A misadventure.— At lunch in the campus center I saw a flyer advertising an event tonight having something to do with dating and sex. I thought ‘Sure, why not’ and went to it. Maybe I’d meet somebody. Turns out it was a meeting for members of some weird underground cult that does nothing but preach about how inferior we all are to some guy named “Jesus Christ.” I felt like Indiana Jones in that scene in The Temple of Doom when he observes the ritual of the Thugee cult—the zombies intoning meaningless sounds as a human is sacrificed into the fire pit. “No one’s seen anything like this for a hundred years!” That’s what I was thinking.

           

It began innocently enough. I walked into the large room, which was absurdly empty (evidently the cult isn’t very popular), and stood there wondering what I’d got myself into. I didn’t yet know it was a Christian Conference, but I could tell I was about to be underwhelmed. Some girl involved with the show came up to me and started a conversation. Quite pleasant. We were both friendly; I was starting to think that maybe this wouldn’t be so bad after all—when, in answer to my question about what all the musical instruments on the stage were for, she said “We’re going to start out with some worship music.” A single thought flashed through my mind: ‘Uh-oh.’ “Worship music?” I asked. “Well, no....” she said, “just some music.” Hm. A few minutes later another guy came over and introduced himself—very friendly again—and then two other guys—very friendly. I was getting suspicious. After I’d heard a few references to Christianity, my suspicions were confirmed. “So....this is sort of a religious thing?” I asked. “Yes!”, with an amused smile. Then it took off. I was told all about this little group that goes around spreading the Word, and I was told to go to Bible study tomorrow at noon, and there’s a fancy dinner tomorrow night, etc. Then the pastor came over and we talked. Finally the production began—with half an hour of songs and prayers about how unworthy we are of God’s love. It was a sing-along; we stood up and clapped along and sang to the lyrics on the video screen in front of us. (It was a Powerpoint presentation.) Guitar, synthesizer, bongo drums, accompanists with microphones. Ugh. Those songs lasted forever! Each was at least eight minutes long. And there were only about two verses to each song, so we sang each verse about ten times. Audience members were closing their eyes, raising their hands to the heavens and keeping them suspended in air for minutes at a time, bowing their heads and saying “In Jesus name! In Jesus name!” as the rest of us kept the melody going. Twenty-five minutes into it I got to thinking that it wouldn’t be so hard after all to come to believe in this stuff if it was regularly pounded into you like this. Still, I could see that they meant well, and that they were good people. ‘These are the good Christians,’ I thought, ‘the ones it’s easy to forget about.’ --That was a rather naïve opinion, as I came to realize.

           

It all stayed innocent and somewhat charming for a while longer. There was a mimed drama that portrayed Jesus (dressed in white with a red paper-heart stuck on his chest and paper hearts taped to his palms that you could see when he raised his arms in that expansive “I love all of you” way) saving four tormented souls (dressed in black with masks on their faces;—I didn’t catch the symbolism)—by slapping hearts onto their chests, which caused them to jump up and down with glee and whisk their masks off and dance around the stage. ‘At least their intentions are good,’ I thought again.

           

Then it was time for the entrée. Our guest speaker was going to talk about sex and love in our sinful society—“Is true love still possible?” etc. (I’ll spare you the suspense: yes.) Skilled speechifier that he was, he started off with jokes to lighten the mood. Here’s a sample: There were two brooms in a closet. They were getting married. So there was a bride broom and a groom broom. (That drew laughs.) They went to a party shortly before their wedding; the groom broom made some remark that I’ve forgotten (it had something to do with asking his betrothed if he could “whisk her away”), to which the bride broom responded with “Are you kidding?! We haven’t even swept together yet!” Har-har.
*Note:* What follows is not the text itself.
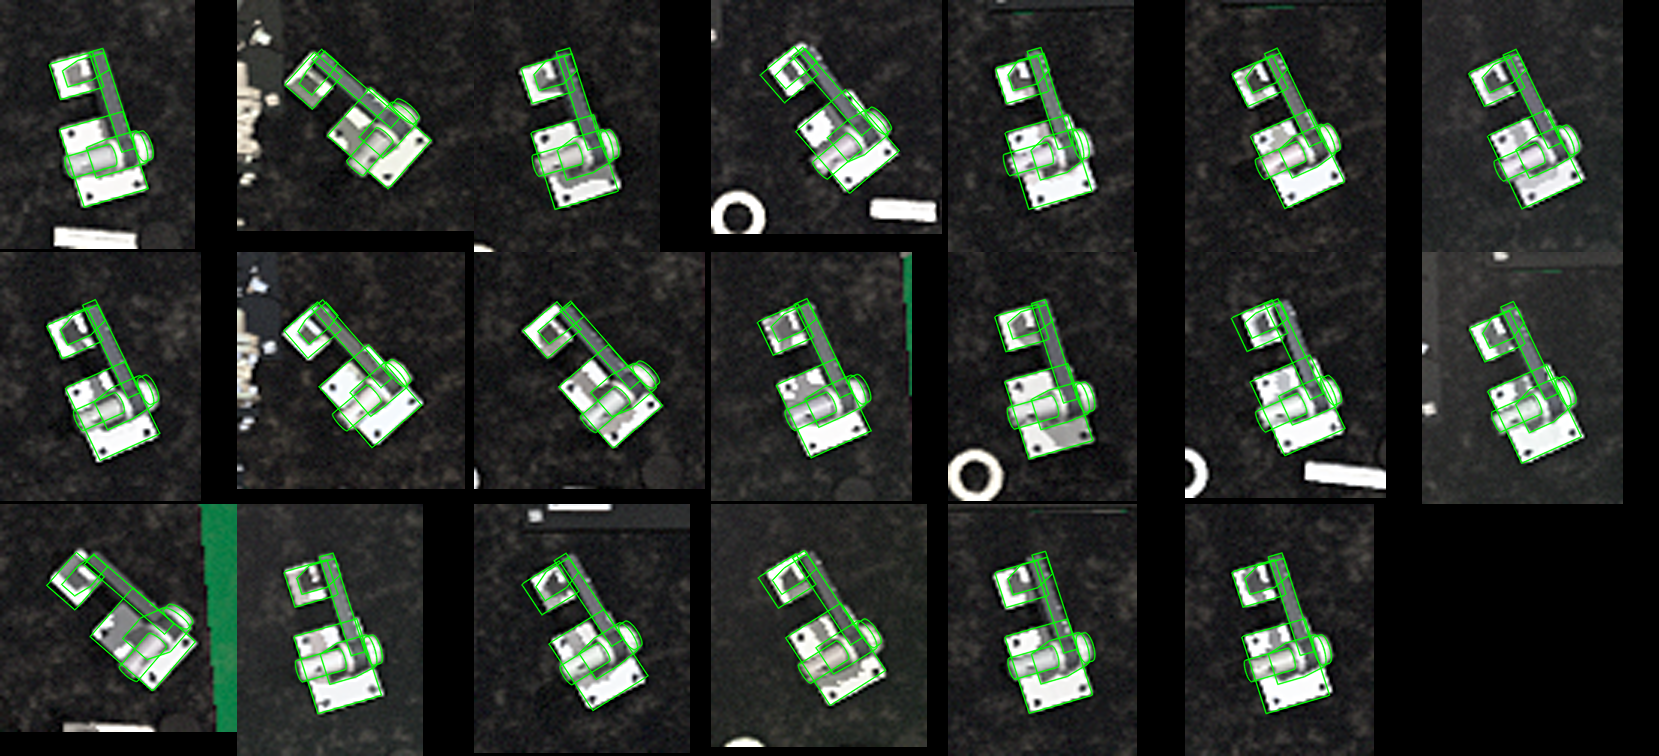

That provoked the universally accepted reaction to bad-pun jokes: a collective good-natured “Awwwhh!” (like: “Oh man that was bad, ha ha”), a few chuckles, and a lot of turning-of-heads-to-neighbors-and-shaking-of-heads while smiling;—“Aww, that mischievous ol’ guest speaker with his bad-pun jokes!”

           

Okay; now it was time to get down to business. The speech began poignantly: he described his near-suicide in college, after his fiancée had broken up with him. For a week he’d planned it out, down to the last detail; but one night in a park, while he was trying to make the final decision for or against death, God spoke to him. That was his rebirth, etc. Now he was a marriage counselor and a preacher (or pastor or reverend or one of those things). The rest of his speech was about the greatness of love—and abstinence until marriage—and the sinfulness of flesh-pleasures—and the inadequacy of evolution (“We’re all descended from muck, just by chance?! That doesn’t account for love! Science can’t account for love!”)—and the sinfulness of society. It turns out that the cause of all the world’s ills is sex before marriage. The speaker himself had had sex with his fiancée before she’d dumped him; this was the reason for his suicidal pain. Satan had possessed him, and the result was despair. (Lust, you may know, is the work of Satan. Love is the work of God.) We have to love Jesus. If we love Jesus with our heart and soul, etc. etc. Besides, if we abstain from sex until marriage we’ll enjoy it a lot more when it finally happens. (He emphasized this pragmatic concern quite a bit.) “Is love temporal or eternal?” Well, according to him, lust is temporal, but love is eternal. And the precondition for love is that women save their “precious jewel” for marriage. The speaker threw out all sorts of statistics that drew oohs and ahhs from the audience—like, for the last five years, 100 Japanese young people have killed themselves every day (often during big internet “suicide parties”), and 80% of people who have sex before marriage end up divorcing, and one out of five women is sexually abused in childhood, and one out of five pastors is addicted to pornography.

           

An hour of this. This palaver. By the end I couldn’t stop thinking about the movie Inherit the Wind, which I’d seen the previous night. All these people sitting here absorbing this stuff and nodding and shaking their heads—this stuff that was becoming more ignorant and bigoted by the minute—these people had been so kind and pleasant just two hours ago, but now they were haters of evolution, of science, of gays, of the irreligious. They would have denied that, but obviously missionary zeal was not foreign to them. And what else is missionary zeal but intolerance of dissent? That’s clearly the motivation behind it most of the time—the desire to impose oneself on the other. In the 1920s these people would have lived in Heavenly Hillsboro and happily thrown the free-thinking heretic into jail. All because of their infinite love, their eternal love. It was all right there below the surface. This absolute faith in their own rightness.... And yet they were so agreeable as conversationalists, and I could see they were fundamentally kind! This is the paradox that has always disturbed me. The intermixture of good and bad, a mixture so perfect that there’s really no distinguishing between the good and the bad. The bad exists in the good and vice versa.

           

Equally frightening: I can sense the rudiments of hateful missionary zeal within myself. As I walked home tonight, feeling so corrupted—almost physiologically corrupted—that I could think of little else but the Mozart I’d be listening to in a moment, I could tell that I had the potential for atheistic fanaticism. I knew that the only reason I’d never succumb to fanaticism is that I’m aware of my fanaticism. My self-consciousness is what prevents me from sliding into the pit of disguised jihadism.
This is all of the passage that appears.